High-quality deepfakes, however, may avoid these errors, so scrutinise the context. Consider whether the actions or statements align with the person’s known behaviour or beliefs. Check for video artefacts like blurriness around edges or distorted backgrounds, which are common signs of tampering.
Staying critical of shocking or unexpected content and relying on trusted sources for verification are essential steps to identifying and mitigating the impact of deepfakes. Here are some common indicators to look for:
Too good to be true
Before analysing the video or audio itself, you should first take a look at the context. If the media in question seems implausible or too perfect, it could be a deepfake. Always double-check by contacting the person in question either face-to-face or through a trusted channel to confirm.
Unnatural face and eye movements
One of the key ways to spot the difference between authentic and deepfake technology is through eye movement. Although deepfake technology continues to improve, it still often struggles with authentic eye and facial movements. Signs such as delayed blinking, unusual gaze, or a rigid expression can indicate deepfake manipulation.
Blurry low-quality videos
As most scammers don’t have access to high-quality deepfakes, much of their content lacks clarity or has blurred edges around facial features. Do keep in mind that this is only true in lower-quality or hastily-made deepfake videos and may not show up in more sophisticated attacks.
Tonal Mismatch
If the deepfake in question is a mixture of video and audio, look for mismatched lip sync.
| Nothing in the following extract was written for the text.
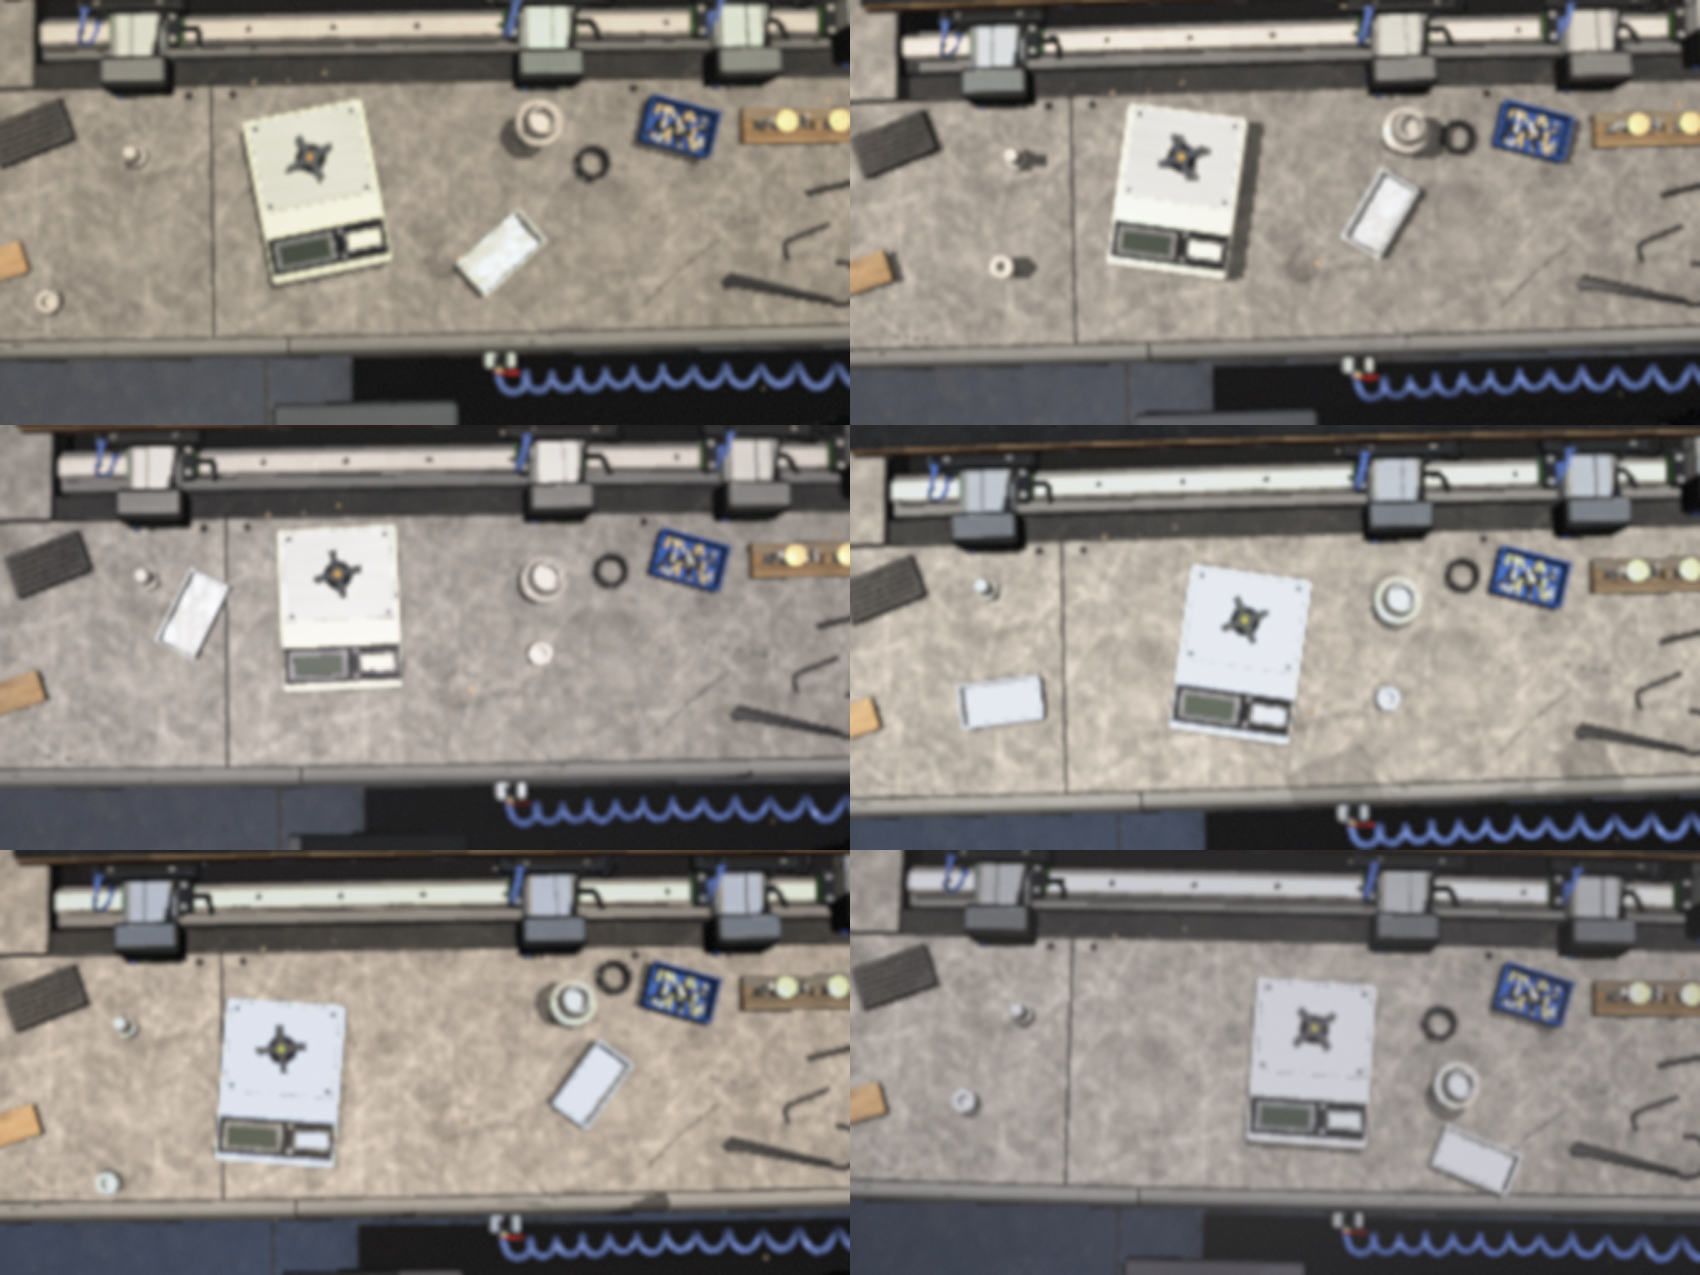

If you’re dealing with an audio deepfake, the key is in tonal inconsistencies. Do questions sound slightly off? Are they emphasising words strangely? These robotic qualities can reveal AI manipulation and if the voice itself sounds slightly off or disjointed, it could indicate synthesised content.
How to protect your team against deepfake attacks
Organisations can take several steps to protect against deepfake attacks and minimise their potential impact. Here are four key strategies to consider:
1. Educate and Train Staff: Provide regular training to employees on the risks and signs of deepfake technology. Familiarising your team with how to spot deepfakes can help prevent phishing and impersonation attacks.
2. Strengthen Verification Procedures: Implement strong verification processes for communication and requests, particularly for sensitive transactions. This could include using multifactor authentication, encrypted messaging, or secondary confirmation channels.
3. Invest in Detection Tools: AI-powered deepfake detection software is an effective way to guard against deepfake attacks. These tools use algorithms that can detect inconsistencies in facial movements, lighting, and audio, helping identify deepfake content.
4. Promote a Culture of Caution: Encourage team members to verify any unusual or high-stakes requests, especially those made through video or audio channels, and to question suspicious or “too good to be true” scenarios.